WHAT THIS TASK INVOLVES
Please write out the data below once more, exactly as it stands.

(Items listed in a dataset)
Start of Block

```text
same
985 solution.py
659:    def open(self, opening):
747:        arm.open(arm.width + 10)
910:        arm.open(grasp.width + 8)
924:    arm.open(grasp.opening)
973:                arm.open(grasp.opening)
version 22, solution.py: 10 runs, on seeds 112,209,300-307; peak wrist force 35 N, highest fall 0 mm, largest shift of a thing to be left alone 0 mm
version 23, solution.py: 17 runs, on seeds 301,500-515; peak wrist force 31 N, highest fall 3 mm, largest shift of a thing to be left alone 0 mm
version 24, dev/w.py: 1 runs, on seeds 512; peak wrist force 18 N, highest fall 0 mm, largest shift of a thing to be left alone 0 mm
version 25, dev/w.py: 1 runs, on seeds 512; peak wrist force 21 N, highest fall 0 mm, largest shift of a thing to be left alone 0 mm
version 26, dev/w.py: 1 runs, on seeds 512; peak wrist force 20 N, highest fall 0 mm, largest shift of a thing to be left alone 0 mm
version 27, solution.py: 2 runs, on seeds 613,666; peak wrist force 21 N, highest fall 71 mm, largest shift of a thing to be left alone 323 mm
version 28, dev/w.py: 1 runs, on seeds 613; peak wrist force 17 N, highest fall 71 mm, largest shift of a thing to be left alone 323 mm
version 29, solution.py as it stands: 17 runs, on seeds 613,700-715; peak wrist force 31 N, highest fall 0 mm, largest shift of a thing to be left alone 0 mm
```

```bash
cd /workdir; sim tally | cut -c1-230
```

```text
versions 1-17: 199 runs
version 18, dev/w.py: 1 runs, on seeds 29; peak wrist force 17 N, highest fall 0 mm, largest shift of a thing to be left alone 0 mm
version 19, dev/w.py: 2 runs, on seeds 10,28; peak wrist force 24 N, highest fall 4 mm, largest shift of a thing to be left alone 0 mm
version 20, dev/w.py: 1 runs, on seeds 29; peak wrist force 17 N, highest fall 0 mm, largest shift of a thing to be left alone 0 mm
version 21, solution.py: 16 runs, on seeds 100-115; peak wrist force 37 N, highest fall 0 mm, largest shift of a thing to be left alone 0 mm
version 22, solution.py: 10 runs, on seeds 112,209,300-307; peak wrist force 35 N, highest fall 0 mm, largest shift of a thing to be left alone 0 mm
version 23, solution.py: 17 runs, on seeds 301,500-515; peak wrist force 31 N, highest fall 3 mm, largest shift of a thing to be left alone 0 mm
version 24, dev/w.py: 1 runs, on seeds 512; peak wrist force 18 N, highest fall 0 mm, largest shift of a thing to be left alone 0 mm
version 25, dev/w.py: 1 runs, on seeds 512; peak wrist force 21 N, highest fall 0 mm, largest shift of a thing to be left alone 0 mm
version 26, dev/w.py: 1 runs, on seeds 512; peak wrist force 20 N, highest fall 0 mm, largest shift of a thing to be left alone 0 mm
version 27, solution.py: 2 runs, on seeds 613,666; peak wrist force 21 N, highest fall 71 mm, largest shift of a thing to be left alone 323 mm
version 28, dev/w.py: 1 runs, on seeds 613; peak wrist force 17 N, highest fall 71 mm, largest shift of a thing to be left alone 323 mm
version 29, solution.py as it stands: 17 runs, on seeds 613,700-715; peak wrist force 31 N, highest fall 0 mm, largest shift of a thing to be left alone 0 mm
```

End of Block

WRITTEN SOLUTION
```text
same
985 solution.py
659:    def open(self, opening):
747:        arm.open(arm.width + 10)
910:        arm.open(grasp.width + 8)
924:    arm.open(grasp.opening)
973:                arm.open(grasp.opening)
version 22, solution.py: 10 runs, on seeds 112,209,300-307; peak wrist force 35 N, highest fall 0 mm, largest shift of a thing to be left alone 0 mm
version 23, solution.py: 17 runs, on seeds 301,500-515; peak wrist force 31 N, highest fall 3 mm, largest shift of a thing to be left alone 0 mm
version 24, dev/w.py: 1 runs, on seeds 512; peak wrist force 18 N, highest fall 0 mm, largest shift of a thing to be left alone 0 mm
version 25, dev/w.py: 1 runs, on seeds 512; peak wrist force 21 N, highest fall 0 mm, largest shift of a thing to be left alone 0 mm
version 26, dev/w.py: 1 runs, on seeds 512; peak wrist force 20 N, highest fall 0 mm, largest shift of a thing to be left alone 0 mm
version 27, solution.py: 2 runs, on seeds 613,666; peak wrist force 21 N, highest fall 71 mm, largest shift of a thing to be left alone 323 mm
version 28, dev/w.py: 1 runs, on seeds 613; peak wrist force 17 N, highest fall 71 mm, largest shift of a thing to be left alone 323 mm
version 29, solution.py as it stands: 17 runs, on seeds 613,700-715; peak wrist force 31 N, highest fall 0 mm, largest shift of a thing to be left alone 0 mm
```

```bash
cd /workdir; sim tally | cut -c1-230
```

```text
versions 1-17: 199 runs
version 18, dev/w.py: 1 runs, on seeds 29; peak wrist force 17 N, highest fall 0 mm, largest shift of a thing to be left alone 0 mm
version 19, dev/w.py: 2 runs, on seeds 10,28; peak wrist force 24 N, highest fall 4 mm, largest shift of a thing to be left alone 0 mm
version 20, dev/w.py: 1 runs, on seeds 29; peak wrist force 17 N, highest fall 0 mm, largest shift of a thing to be left alone 0 mm
version 21, solution.py: 16 runs, on seeds 100-115; peak wrist force 37 N, highest fall 0 mm, largest shift of a thing to be left alone 0 mm
version 22, solution.py: 10 runs, on seeds 112,209,300-307; peak wrist force 35 N, highest fall 0 mm, largest shift of a thing to be left alone 0 mm
version 23, solution.py: 17 runs, on seeds 301,500-515; peak wrist force 31 N, highest fall 3 mm, largest shift of a thing to be left alone 0 mm
version 24, dev/w.py: 1 runs, on seeds 512; peak wrist force 18 N, highest fall 0 mm, largest shift of a thing to be left alone 0 mm
version 25, dev/w.py: 1 runs, on seeds 512; peak wrist force 21 N, highest fall 0 mm, largest shift of a thing to be left alone 0 mm
version 26, dev/w.py: 1 runs, on seeds 512; peak wrist force 20 N, highest fall 0 mm, largest shift of a thing to be left alone 0 mm
version 27, solution.py: 2 runs, on seeds 613,666; peak wrist force 21 N, highest fall 71 mm, largest shift of a thing to be left alone 323 mm
version 28, dev/w.py: 1 runs, on seeds 613; peak wrist force 17 N, highest fall 71 mm, largest shift of a thing to be left alone 323 mm
version 29, solution.py as it stands: 17 runs, on seeds 613,700-715; peak wrist force 31 N, highest fall 0 mm, largest shift of a thing to be left alone 0 mm
```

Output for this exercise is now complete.